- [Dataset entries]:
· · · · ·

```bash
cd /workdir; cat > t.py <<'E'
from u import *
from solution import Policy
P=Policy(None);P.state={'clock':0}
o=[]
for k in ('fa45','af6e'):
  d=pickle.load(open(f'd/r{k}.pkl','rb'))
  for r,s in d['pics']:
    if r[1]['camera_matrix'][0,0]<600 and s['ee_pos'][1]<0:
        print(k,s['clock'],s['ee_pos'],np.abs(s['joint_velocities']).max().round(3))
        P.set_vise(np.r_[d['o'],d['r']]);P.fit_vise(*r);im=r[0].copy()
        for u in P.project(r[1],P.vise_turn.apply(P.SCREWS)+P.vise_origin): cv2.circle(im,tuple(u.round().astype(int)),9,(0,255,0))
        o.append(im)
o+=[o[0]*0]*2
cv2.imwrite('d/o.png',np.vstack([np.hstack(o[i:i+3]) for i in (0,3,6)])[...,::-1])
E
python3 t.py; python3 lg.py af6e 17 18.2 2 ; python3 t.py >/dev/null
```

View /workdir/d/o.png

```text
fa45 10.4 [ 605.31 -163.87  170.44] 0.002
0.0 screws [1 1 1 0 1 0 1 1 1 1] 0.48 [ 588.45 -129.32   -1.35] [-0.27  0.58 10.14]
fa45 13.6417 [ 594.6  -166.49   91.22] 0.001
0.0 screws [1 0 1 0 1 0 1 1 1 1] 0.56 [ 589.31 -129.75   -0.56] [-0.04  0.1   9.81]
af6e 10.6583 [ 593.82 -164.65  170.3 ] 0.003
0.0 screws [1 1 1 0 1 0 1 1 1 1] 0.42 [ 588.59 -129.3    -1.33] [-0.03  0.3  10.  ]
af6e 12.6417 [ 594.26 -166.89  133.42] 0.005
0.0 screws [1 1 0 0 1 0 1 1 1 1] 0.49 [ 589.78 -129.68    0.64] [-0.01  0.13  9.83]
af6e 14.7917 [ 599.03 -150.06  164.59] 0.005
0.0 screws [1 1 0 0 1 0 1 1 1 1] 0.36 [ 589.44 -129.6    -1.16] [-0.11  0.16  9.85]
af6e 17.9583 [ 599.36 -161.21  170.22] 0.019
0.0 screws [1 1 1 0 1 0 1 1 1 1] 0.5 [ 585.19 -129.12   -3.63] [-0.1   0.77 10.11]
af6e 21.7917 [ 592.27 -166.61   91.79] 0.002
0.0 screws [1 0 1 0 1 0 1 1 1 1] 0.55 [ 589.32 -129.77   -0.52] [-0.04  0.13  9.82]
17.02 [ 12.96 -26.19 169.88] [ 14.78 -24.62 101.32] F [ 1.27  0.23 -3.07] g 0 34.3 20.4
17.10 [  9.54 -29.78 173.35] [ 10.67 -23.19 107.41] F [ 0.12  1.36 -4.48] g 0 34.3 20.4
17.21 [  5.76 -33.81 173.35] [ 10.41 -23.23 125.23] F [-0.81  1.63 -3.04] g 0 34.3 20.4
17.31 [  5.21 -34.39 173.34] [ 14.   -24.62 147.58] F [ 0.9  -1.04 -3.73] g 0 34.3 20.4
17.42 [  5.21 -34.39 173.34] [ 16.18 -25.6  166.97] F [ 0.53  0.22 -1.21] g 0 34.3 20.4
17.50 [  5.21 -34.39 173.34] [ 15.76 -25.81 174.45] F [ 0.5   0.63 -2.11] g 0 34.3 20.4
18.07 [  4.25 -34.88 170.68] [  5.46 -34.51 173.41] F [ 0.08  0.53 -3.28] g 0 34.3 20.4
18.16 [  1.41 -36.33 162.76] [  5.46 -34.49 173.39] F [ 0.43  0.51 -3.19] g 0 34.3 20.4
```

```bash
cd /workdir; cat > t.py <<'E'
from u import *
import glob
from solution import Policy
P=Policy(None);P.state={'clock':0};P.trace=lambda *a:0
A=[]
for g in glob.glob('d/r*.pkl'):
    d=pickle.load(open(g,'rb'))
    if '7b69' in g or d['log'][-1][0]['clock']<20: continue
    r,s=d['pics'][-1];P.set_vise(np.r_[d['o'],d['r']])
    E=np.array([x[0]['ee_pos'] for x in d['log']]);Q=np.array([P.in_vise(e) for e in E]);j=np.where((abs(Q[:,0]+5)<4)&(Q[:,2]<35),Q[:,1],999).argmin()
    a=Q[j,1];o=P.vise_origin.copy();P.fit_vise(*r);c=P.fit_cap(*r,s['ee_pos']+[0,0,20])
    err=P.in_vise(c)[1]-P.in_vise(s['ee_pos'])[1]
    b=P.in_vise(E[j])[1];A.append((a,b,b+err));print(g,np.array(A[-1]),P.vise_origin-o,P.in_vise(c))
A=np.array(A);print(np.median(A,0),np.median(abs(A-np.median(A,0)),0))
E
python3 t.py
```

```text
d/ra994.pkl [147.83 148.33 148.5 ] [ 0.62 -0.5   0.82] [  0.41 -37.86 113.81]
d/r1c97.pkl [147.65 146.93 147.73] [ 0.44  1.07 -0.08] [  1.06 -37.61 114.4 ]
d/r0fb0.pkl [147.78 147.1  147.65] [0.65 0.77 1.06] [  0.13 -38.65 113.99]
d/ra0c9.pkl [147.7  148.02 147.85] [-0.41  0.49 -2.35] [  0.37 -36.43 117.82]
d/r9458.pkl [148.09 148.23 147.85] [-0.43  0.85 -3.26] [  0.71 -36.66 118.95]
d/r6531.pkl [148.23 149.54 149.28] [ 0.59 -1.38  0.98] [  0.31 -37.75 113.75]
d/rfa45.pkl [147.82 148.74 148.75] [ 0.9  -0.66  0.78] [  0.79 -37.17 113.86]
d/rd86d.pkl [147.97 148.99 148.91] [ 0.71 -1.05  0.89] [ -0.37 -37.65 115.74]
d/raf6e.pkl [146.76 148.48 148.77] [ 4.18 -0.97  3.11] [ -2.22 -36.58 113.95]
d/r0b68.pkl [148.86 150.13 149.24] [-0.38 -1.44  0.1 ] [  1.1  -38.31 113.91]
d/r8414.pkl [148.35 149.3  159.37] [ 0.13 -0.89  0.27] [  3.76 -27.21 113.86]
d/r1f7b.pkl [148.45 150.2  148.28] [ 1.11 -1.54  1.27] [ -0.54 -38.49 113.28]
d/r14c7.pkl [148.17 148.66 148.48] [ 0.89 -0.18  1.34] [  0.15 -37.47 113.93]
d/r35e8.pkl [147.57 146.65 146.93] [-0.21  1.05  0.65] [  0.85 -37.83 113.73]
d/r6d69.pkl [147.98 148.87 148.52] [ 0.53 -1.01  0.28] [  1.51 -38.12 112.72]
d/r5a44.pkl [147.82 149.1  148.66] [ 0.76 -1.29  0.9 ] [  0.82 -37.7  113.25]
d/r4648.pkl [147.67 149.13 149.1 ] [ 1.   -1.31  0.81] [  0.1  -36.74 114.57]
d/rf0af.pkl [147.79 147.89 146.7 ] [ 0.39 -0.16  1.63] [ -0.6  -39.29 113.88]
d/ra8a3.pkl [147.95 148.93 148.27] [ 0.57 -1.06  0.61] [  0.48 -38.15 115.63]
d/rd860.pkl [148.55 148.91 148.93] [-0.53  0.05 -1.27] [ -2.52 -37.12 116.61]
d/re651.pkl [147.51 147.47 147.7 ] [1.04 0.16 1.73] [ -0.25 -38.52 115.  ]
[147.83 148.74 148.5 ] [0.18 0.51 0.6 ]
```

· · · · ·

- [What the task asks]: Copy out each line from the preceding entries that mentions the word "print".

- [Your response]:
        print(k,s['clock'],s['ee_pos'],np.abs(s['joint_velocities']).max().round(3))
    b=P.in_vise(E[j])[1];A.append((a,b,b+err));print(g,np.array(A[-1]),P.vise_origin-o,P.in_vise(c))
A=np.array(A);print(np.median(A,0),np.median(abs(A-np.median(A,0)),0))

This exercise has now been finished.